- Flag Seal
- Location in DuPage County
- DuPage County's location in Illinois
- Coordinates: 41°56′51″N 87°58′49″W﻿ / ﻿41.94750°N 87.98028°W
- Country: United States
- State: Illinois
- County: DuPage
- Settled: November 6, 1849

Government
- • Supervisor: Bobby Hernandez

Area
- • Total: 32.06 sq mi (83.0 km^{2})
- • Land: 31.43 sq mi (81.4 km^{2})
- • Water: 0.63 sq mi (1.6 km^{2}) 1.98%
- Elevation: 682 ft (208 m)

Population (2020)
- • Total: 88,351
- • Density: 2,811/sq mi (1,085/km^{2})
- Time zone: UTC-6 (CST)
- • Summer (DST): UTC-5 (CDT)
- ZIP codes: 60007, 60101, 60106, 60126, 60143, 60148, 60181, 60191
- FIPS code: 17-043-00250
- Website: Addison Township

= Addison Township, Illinois =

Addison Township is one of nine townships in DuPage County, Illinois, United States. As of the 2020 census, its population was 88,351 and it contained 32,306 housing units.

== Geography ==
According to the 2021 census gazetteer files, Addison Township has a total area of 32.06 sqmi, of which 31.43 sqmi (or 98.02%) is land and 0.63 sqmi (or 1.98%) is water.

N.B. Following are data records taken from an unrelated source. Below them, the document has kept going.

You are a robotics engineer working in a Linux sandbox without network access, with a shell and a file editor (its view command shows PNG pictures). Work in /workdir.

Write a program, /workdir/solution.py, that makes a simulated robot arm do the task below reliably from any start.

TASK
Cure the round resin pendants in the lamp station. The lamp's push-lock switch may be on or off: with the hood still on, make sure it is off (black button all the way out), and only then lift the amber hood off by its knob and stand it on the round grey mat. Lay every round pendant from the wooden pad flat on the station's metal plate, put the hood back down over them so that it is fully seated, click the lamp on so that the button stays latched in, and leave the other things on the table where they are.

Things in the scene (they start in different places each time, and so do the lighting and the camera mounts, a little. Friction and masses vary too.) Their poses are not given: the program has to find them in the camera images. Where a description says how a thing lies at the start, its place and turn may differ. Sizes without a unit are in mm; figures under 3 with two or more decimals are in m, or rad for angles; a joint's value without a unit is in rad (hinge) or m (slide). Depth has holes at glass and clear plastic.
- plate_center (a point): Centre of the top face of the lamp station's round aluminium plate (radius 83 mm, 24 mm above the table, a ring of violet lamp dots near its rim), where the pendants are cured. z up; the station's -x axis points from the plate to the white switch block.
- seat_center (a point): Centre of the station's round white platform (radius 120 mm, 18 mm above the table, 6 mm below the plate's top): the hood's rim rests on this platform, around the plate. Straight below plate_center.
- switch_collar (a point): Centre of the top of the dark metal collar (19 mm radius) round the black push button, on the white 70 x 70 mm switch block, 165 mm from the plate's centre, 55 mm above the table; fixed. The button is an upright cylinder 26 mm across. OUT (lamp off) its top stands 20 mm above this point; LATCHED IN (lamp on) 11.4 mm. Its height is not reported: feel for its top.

===Cities, towns, and villages===
- Addison (partial)
- Bensenville (vast majority)
- Elk Grove Village (partial)
- Elmhurst (north quarter)
- Itasca (east three-quarters)
- Lombard (north edge)
- Villa Park (partial)
- Wood Dale

The southwest edge of O'Hare International Airport extends into the township but is a separate incorporated area of the City of Chicago.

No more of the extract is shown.